Atomic oxygen in the mesosphere and lower thermosphere of the Earth

地球中层和低层热层中的原子氧

• 批准号: 502949516
• 负责人: Professor Dr. Heinz-Wilhelm Hübers
• 金额: --
• 依托单位: Institut für Physik
• 依托单位国家: 德国
• 项目类别: Research Grants
• 资助国家: 德国
• 项目状态: 未结题
• 来源: https://gepris.dfg.de/gepris/projekt/502949516?language=en
• 关键词: Atomic; oxygen; mesosphere; lower; thermosphere

Atomic oxygen (O) is an important component of the Earth’s atmosphere. It extends from the mesosphere to the lower thermosphere (MLT), i.e. from approximately 80 km to beyond 500 km in altitude. O is generated through photolysis of molecular oxygen by UV radiation.

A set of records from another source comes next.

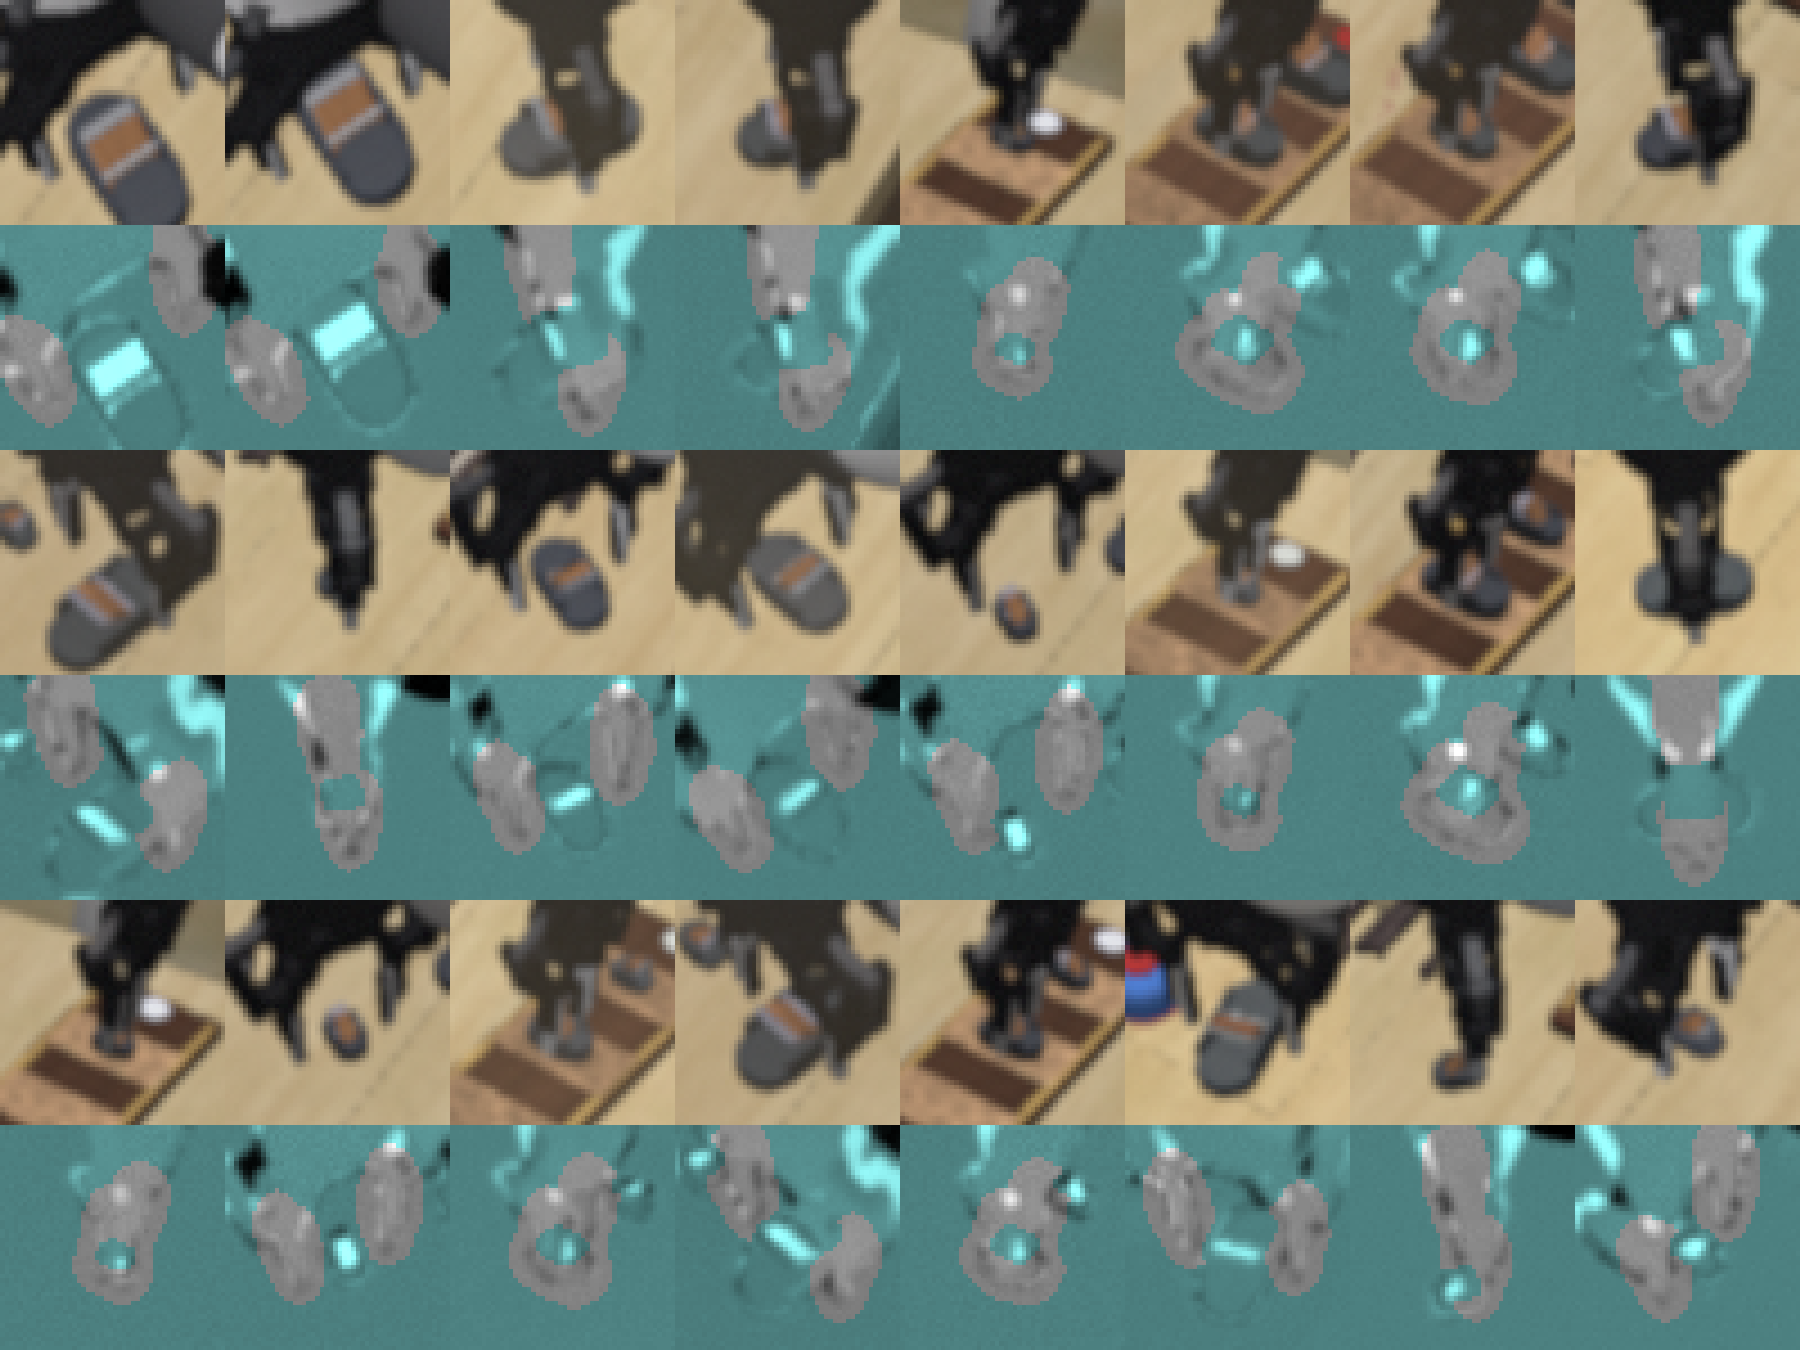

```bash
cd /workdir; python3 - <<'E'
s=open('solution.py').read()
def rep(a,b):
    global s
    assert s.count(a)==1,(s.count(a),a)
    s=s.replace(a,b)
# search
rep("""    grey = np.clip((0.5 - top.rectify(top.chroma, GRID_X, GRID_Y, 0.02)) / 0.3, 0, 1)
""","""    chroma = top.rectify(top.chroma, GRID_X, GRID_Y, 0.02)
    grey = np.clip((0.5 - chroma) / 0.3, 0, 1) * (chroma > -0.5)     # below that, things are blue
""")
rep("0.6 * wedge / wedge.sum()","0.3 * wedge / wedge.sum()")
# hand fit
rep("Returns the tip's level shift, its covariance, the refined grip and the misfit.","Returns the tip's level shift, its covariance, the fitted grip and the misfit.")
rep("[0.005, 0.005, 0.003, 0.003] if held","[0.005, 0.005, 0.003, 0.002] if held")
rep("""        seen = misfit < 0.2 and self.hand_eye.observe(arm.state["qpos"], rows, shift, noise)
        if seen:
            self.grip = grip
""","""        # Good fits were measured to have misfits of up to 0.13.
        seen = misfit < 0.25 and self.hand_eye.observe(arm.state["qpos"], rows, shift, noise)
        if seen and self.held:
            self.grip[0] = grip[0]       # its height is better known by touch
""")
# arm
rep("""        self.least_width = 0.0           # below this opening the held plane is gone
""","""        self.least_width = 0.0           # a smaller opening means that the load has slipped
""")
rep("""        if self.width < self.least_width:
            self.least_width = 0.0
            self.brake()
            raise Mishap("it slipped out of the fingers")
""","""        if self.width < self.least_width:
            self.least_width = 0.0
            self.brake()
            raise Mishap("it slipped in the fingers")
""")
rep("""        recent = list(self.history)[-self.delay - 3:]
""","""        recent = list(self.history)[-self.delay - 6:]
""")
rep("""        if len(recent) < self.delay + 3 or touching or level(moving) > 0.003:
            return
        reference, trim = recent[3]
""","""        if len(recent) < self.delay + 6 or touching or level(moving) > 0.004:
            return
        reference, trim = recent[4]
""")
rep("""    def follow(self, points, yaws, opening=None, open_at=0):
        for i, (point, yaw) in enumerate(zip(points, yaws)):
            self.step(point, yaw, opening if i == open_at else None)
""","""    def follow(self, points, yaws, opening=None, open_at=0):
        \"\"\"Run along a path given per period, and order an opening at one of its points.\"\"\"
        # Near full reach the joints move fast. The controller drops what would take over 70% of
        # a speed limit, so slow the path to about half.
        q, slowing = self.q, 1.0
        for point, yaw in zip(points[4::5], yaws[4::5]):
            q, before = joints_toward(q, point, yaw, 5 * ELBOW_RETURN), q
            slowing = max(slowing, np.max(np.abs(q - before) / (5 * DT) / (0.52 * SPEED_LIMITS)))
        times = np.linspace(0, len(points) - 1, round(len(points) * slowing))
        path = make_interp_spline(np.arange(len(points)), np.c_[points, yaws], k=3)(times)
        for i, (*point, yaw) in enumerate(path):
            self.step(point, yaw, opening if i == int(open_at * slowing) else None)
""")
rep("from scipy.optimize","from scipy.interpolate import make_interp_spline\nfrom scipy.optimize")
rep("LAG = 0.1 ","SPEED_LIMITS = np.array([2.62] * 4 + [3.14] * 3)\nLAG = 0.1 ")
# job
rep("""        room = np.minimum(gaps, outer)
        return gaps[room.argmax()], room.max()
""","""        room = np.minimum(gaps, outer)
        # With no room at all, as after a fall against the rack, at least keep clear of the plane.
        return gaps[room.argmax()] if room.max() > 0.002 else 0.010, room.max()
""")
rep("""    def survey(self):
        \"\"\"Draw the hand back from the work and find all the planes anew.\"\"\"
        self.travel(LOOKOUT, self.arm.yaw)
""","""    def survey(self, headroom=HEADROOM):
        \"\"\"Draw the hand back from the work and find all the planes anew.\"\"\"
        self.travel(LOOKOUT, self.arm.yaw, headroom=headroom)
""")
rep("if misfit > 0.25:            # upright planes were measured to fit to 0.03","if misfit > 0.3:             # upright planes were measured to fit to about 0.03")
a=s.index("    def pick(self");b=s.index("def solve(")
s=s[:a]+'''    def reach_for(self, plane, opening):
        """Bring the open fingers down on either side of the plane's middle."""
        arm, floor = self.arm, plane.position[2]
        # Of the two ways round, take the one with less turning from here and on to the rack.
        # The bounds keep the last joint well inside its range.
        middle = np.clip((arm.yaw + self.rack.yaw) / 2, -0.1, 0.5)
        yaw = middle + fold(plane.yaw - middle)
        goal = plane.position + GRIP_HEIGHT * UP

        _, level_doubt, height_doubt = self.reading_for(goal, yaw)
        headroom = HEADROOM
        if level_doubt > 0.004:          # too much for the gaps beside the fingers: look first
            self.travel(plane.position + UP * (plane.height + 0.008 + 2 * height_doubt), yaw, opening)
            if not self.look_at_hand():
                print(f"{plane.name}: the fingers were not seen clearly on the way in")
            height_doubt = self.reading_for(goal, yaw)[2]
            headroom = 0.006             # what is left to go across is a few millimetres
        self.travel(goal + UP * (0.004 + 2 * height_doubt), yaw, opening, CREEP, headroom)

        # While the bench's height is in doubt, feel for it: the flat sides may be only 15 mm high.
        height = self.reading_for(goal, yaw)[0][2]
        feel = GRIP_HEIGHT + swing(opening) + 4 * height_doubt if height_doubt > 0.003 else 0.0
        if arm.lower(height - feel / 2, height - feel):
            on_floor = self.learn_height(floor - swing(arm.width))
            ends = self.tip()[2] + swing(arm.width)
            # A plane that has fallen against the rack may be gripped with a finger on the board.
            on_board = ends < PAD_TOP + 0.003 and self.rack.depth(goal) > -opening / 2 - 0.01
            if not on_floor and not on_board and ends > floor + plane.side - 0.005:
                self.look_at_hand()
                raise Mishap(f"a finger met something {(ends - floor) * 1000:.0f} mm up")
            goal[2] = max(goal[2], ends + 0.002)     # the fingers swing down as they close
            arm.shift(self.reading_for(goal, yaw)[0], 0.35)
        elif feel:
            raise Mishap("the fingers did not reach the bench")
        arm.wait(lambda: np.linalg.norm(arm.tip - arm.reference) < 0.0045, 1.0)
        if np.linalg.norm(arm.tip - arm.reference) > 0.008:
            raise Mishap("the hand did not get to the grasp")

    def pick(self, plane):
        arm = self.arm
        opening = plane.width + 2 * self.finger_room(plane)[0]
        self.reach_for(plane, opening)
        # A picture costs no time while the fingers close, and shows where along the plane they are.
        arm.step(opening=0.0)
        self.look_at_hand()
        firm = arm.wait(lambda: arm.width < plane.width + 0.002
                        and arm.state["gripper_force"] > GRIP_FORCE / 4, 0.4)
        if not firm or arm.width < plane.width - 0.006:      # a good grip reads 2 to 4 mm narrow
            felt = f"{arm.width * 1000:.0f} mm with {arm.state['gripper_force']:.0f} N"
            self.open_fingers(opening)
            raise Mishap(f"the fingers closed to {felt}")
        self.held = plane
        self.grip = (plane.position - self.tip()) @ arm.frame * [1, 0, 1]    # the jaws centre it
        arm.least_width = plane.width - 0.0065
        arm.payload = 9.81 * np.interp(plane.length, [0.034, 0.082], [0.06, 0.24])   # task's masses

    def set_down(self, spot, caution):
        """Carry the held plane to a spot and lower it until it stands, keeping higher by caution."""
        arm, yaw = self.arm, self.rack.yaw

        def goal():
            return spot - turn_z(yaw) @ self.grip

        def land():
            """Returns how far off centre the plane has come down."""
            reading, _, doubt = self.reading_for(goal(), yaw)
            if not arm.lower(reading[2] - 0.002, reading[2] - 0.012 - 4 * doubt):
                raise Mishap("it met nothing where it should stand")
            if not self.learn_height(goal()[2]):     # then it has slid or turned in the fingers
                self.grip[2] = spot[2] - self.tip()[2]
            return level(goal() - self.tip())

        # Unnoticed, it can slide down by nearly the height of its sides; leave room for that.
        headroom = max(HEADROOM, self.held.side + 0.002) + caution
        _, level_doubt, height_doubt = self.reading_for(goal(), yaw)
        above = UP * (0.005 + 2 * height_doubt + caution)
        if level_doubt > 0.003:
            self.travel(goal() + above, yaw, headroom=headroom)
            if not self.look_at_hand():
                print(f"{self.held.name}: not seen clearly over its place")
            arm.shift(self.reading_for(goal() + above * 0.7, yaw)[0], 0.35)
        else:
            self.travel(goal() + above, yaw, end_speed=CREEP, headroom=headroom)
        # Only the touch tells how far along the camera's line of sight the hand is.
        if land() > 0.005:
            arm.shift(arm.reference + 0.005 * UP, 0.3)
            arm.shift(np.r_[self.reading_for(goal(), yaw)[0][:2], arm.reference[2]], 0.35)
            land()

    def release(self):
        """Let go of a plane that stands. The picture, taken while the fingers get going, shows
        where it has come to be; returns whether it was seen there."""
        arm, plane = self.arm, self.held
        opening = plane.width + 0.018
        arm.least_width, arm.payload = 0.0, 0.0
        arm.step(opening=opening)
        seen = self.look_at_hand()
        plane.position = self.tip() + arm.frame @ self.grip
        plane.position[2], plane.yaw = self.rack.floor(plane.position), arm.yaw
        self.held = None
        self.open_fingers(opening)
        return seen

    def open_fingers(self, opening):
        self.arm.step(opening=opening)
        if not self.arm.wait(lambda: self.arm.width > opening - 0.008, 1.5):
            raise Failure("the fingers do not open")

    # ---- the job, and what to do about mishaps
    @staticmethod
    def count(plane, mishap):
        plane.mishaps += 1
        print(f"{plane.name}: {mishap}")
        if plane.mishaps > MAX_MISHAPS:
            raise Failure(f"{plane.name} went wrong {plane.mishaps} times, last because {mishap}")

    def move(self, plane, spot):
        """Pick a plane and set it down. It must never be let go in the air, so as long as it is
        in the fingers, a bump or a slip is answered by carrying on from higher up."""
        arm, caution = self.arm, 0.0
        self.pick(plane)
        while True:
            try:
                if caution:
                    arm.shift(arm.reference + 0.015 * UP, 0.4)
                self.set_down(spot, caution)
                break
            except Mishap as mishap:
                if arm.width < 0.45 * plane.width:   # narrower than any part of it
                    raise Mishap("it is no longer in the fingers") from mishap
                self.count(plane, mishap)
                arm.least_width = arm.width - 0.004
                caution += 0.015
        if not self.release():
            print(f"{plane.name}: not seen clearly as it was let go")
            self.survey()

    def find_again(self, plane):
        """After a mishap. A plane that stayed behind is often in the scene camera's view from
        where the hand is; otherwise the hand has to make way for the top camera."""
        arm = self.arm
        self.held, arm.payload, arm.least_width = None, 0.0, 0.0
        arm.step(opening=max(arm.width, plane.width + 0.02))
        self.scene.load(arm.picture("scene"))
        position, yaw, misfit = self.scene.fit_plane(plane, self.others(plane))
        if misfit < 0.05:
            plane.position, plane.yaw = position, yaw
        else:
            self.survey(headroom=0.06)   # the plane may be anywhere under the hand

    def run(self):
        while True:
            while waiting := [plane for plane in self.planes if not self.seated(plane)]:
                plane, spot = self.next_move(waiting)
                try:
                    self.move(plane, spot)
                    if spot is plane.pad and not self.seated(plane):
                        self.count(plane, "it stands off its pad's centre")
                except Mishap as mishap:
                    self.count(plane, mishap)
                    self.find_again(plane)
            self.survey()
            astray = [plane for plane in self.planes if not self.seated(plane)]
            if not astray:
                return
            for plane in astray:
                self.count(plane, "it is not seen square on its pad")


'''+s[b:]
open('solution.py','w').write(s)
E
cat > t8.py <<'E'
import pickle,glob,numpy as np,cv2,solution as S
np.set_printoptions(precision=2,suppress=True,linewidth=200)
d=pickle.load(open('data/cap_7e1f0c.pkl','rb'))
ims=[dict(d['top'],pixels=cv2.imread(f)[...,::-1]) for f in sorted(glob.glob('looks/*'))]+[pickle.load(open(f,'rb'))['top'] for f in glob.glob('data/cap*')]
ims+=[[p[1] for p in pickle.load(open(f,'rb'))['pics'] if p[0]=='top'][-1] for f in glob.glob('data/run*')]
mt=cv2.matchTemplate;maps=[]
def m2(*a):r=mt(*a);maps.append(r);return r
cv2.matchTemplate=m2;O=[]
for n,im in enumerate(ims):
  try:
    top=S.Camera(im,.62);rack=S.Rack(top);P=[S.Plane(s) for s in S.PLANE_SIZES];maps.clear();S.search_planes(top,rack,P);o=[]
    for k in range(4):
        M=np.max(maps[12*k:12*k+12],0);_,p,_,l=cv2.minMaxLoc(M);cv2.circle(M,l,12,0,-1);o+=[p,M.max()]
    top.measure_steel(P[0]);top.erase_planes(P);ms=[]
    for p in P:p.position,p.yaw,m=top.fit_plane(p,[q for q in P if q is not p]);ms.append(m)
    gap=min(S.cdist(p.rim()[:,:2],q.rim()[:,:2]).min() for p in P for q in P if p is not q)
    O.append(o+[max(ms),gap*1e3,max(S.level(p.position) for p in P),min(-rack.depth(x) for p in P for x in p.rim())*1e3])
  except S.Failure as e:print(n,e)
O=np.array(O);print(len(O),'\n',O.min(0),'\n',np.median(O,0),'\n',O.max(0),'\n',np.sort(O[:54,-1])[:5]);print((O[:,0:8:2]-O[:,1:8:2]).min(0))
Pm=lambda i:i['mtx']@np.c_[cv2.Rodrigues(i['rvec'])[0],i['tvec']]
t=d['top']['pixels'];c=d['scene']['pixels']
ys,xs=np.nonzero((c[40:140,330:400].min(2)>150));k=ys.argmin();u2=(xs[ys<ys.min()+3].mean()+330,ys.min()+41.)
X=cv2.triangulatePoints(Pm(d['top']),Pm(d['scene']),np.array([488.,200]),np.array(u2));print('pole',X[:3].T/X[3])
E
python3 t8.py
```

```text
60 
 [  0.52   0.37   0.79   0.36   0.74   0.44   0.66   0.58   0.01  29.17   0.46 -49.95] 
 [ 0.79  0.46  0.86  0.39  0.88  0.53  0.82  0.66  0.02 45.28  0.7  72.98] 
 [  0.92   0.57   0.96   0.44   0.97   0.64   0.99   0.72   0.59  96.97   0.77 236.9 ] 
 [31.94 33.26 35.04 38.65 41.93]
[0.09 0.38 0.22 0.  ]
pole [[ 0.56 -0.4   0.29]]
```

It is the most abundant species in the MLT and an important component with respect to the photochemistry of the MLT. In addition, O is important for the energy budget of the MLT, because CO2 molecules are excited by collisions with O and the excited CO2 molecules radiate in the infrared and cool the MLT. This means that global climate change also affects the MLT, because the increase of the CO2 concentration in the MLT leads to a more efficient cooling and consequently shrinking of the MLT. The O concentration is affected by dynamical motions, vertical transport, tides, and winds Therefore, an accurate knowledge of the global distribution of O and its concentration profile as well as diurnal and annual variations are essential for understanding the photochemistry, the energy budget and the dynamics of the MLT. The goal of this proposal is to determine column densities and concentration profiles of O in the MLT using the fine structure transitions at 4.74 THz and 2.06 THz. The data, which will be analyzed, are measured with the GREAT/upGREAT (German REceiver for Astronomy at Terahertz frequencies) heterodyne spectrometer on board of SOFIA, the Stratospheric Observatory for Infrared Astronomy. This is a direct observation method which may yield more accurate results than existing indirect satellite-based methods which involve photochemical models in order to derive O concentration profiles. This instrument provides a data base with approximately 500,000 spectra starting in May 2014 and covering four different geolocations, namely North America, New Zealand, Europe and Tahiti/Pacific. Temporal variations as well as the influence of solar cycles, winds and gravity waves will be studied. The results will be compared with satellite data, which are available for altitudes from 80 to 100 km, and with predictions from a semi-empirical model. It should be noted that these data are the first spectrally resolved, direct measurement of O in the MLT. This is a promising alternative for the determination of the O concentration compared to indirect satellite-based methods, which rely on photochemical models.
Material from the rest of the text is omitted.